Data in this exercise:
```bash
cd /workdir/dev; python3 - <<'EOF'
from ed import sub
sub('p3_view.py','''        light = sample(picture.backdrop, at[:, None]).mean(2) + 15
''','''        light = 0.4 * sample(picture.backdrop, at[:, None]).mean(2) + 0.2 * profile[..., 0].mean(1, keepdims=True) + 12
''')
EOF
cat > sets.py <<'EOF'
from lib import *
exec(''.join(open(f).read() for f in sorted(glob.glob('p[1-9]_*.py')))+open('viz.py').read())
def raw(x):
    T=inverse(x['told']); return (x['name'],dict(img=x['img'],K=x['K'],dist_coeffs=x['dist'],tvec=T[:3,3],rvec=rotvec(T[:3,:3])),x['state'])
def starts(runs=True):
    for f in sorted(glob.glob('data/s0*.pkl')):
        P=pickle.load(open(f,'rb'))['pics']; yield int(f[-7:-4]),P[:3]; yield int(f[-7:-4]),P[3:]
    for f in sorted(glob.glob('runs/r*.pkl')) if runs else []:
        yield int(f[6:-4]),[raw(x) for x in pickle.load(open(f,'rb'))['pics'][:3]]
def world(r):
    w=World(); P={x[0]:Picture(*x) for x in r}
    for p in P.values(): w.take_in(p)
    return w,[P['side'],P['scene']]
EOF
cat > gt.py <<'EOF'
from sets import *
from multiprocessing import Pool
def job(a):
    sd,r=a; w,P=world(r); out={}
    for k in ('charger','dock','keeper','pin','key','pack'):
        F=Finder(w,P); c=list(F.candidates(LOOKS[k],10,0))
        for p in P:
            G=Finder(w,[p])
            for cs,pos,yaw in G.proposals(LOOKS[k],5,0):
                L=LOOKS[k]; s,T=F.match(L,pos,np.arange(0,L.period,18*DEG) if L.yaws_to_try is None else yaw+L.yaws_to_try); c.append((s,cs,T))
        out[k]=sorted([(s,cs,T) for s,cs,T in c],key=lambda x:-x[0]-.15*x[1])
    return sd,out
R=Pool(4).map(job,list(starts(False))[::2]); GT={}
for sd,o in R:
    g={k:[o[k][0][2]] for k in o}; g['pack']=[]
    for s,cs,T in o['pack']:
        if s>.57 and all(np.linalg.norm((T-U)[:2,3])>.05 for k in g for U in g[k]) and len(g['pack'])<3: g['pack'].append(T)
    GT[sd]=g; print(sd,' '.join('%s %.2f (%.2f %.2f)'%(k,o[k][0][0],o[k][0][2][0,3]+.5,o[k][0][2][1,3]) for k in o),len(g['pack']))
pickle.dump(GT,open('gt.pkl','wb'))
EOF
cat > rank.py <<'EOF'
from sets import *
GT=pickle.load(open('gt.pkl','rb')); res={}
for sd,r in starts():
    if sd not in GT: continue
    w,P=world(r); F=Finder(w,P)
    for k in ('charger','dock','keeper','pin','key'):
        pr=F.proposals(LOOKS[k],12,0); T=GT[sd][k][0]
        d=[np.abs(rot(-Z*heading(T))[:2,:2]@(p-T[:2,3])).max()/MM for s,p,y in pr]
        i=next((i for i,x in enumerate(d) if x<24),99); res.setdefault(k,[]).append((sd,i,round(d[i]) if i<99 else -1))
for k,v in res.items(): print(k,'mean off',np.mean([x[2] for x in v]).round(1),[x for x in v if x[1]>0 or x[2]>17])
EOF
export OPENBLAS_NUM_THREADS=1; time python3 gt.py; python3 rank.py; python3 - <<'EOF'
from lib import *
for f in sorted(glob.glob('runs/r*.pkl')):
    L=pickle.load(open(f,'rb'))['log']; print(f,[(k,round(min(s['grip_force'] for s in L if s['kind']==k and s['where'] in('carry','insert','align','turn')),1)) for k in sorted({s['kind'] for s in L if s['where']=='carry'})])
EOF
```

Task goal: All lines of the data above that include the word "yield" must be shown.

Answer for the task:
        P=pickle.load(open(f,'rb'))['pics']; yield int(f[-7:-4]),P[:3]; yield int(f[-7:-4]),P[3:]
        yield int(f[6:-4]),[raw(x) for x in pickle.load(open(f,'rb'))['pics'][:3]]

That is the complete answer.